自殺を図ったのは30歳になる少し前、29歳のときでした。仕事に追われ、2日寝ていませんでした。一人暮らしをしていた自宅マンションでクビをつりました。あのまま死んでいたら、今でいう「過労自殺」だったのかもしれません・・・。

小学生のときに野球を始めました。決してセンスがあったわけではありません。人一倍なのかどうかはわかりませんが、とにかくコツコツと練習を重ねてようやくレギュラーになれました。高校の野球部ではキャプテンも務めました。勉強もそうです。飛びぬけてできたわけではなく積み重ねてやってきました。大学入試も一度失敗し、浪人して大学に入りました。一番好きな言葉は、『努力に勝る天才はなし』でした。高校生のとき、朝日新聞阪神支局襲撃事件が起きました。暴力や権力に対して、ひるむことなく立ち向かう記者の姿に魅せられ、「報道記者」という仕事に就きたいと考えるようになりました。就職の時期がちょうどバブル絶頂期だったこともあって希望した今の会社に入ることができました。ざっと振り返ると、順調な人生だと思います。

どちらかというと不器用なほうです。会社に入って最初の1年は、失敗ばかりして毎日上司から怒鳴られていた気がします。自分にもし誇れるものがあるとすれば、責任感の強さ、目の前のことから逃げないこと、だと思っていました。しかし翻って言えば、これは気が小さい、ともいえるでしょう。

自殺を図ったのは入社7年目のときでした。このころには、経験を重ね、いっぱしの報道記者としていわゆる「特ダネ・独自ダネ」も取れるようになっていました。やることは毎日山のようにありました。記者という職業柄、休日や夜間・早朝の呼び出し、それに宿直勤務もあります。相手の都合にあわせて、休日や宿直勤務明けに取材することもよくあります。ひと月の残業は常に100時間を超え、午前10時から翌朝4時までなどという勤務が続き、残業が250時間を超えた月もありました。
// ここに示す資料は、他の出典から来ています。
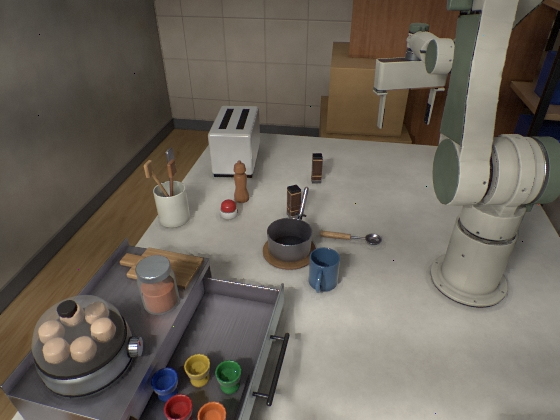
いつ呼び出しがあっても対応できるように、ポケットベルと携帯電話をビニール袋に入れて風呂場に持って入っていたことをよく覚えています。プレッシャーもあります。ニュースは「早くそして正確に」ですので1時間足らずで情報を集めて原稿を作らなければならない、また、大きな事件や事故が起きたときなどは毎日続報を打ち続けるので絶対になんらかの情報を取らなければならない、そんな状況に追い込まれます。自殺を図る1年ほど前、大きな事件が立て続けに3つ起こり、取材に奔走する毎日でした。そして体調を崩して入院しました。体力に自信があった自分がまさか体を壊すなんて考えもしませんでした。少なからずショックを受けました。そして、このころから体力的にも精神的にも「疲れ」を感じるようになりました。しかし、退院後も多いときには7件もの案件を抱え、昼夜・休日を問わず走り回っていました。酒を飲んでも全く酔わない、そしてどんなに疲れていてもなかなか眠れない、そんな日々が続きました。自殺を図る前、2日寝ていなかったと言いましたが、なかなか欲しい情報が取れず、かなり追い込まれていました。いや、知らず知らず自分を追い込んでいました。でも、これは「自分の仕事」です。「できない」なんて絶対言えません。自分がやらなければ、ことは前に進まない・・・。自分がなんとかしないと・・・。「逃げたい。」そう考えました。疲れていました。そう思っているうちにふっと、「死んだら誰も自分を責めることはしないだろうし楽になれる」、そのことしか考えられなくなりました。

当時、結婚したいと思う女性がいましたが、いろいろな事情があって果たせませんでした。

父は、長年続けてきた事業が行き詰まり多額の借金を抱えていました。資金援助しました。

頭を下げる父の姿・・・。かつて野球を教えてくれた、近所の人から「星一徹」みたいと言われた厳しい父の面影はありませんでした。遣る瀬無い思いでした。自殺の直接のキッカケは「仕事」ですが、こうしたことも、もう人生を捨ててしまってもいいという思いの背景にあったのかもしれません。とにかく自分が自分であることがイヤになりました。すべてをもう一度リセットしたい、そう思いました。遺書を書きました。職場の上司や同僚への詫び、父母や兄弟への詫び、その女性に対する思いなどを書き連ねました。「お父さん、お母さん、すみません・・・。」もう十数年も使っていない「お父さん、お母さん」という言葉を繰り返しながら自宅玄関でクビをつりました。自分が情けなくて涙が出ました。

「携帯電話やポケットベルに全く反応しない。なにかあったのか。」会社から連絡を受けた実家の父が駆けつけ、クビをつった状態の自分を見つけました。病院の集中治療室に運ばれました。両親は一時医者から「あきらめてください」と言われたそうです。また、「脳に血が回っていない時間が長いので、命が助かっても植物状態になるかもしれない」とも言われたそうです。幸い、なんの障害も残りませんでした。意識が戻ったときの両親や兄弟の顔は一生忘れられません。どれだけ心配をかけたのか・・・。また、自分を見つけたとき、父はどんな思いだったのか・・・。「死ねなかったんだ」という思いが少しよぎりましたが、「自分は一人で生きているわけではなかったんだ・・・。本当にバカなことをした」という後悔の念のほうが強くこみ上げ涙があふれました。もしあのまま死んでいたら、残されたものはどんな思いを背負うことになったことか・・・。そんなことにすら思いが及ばなかったのです。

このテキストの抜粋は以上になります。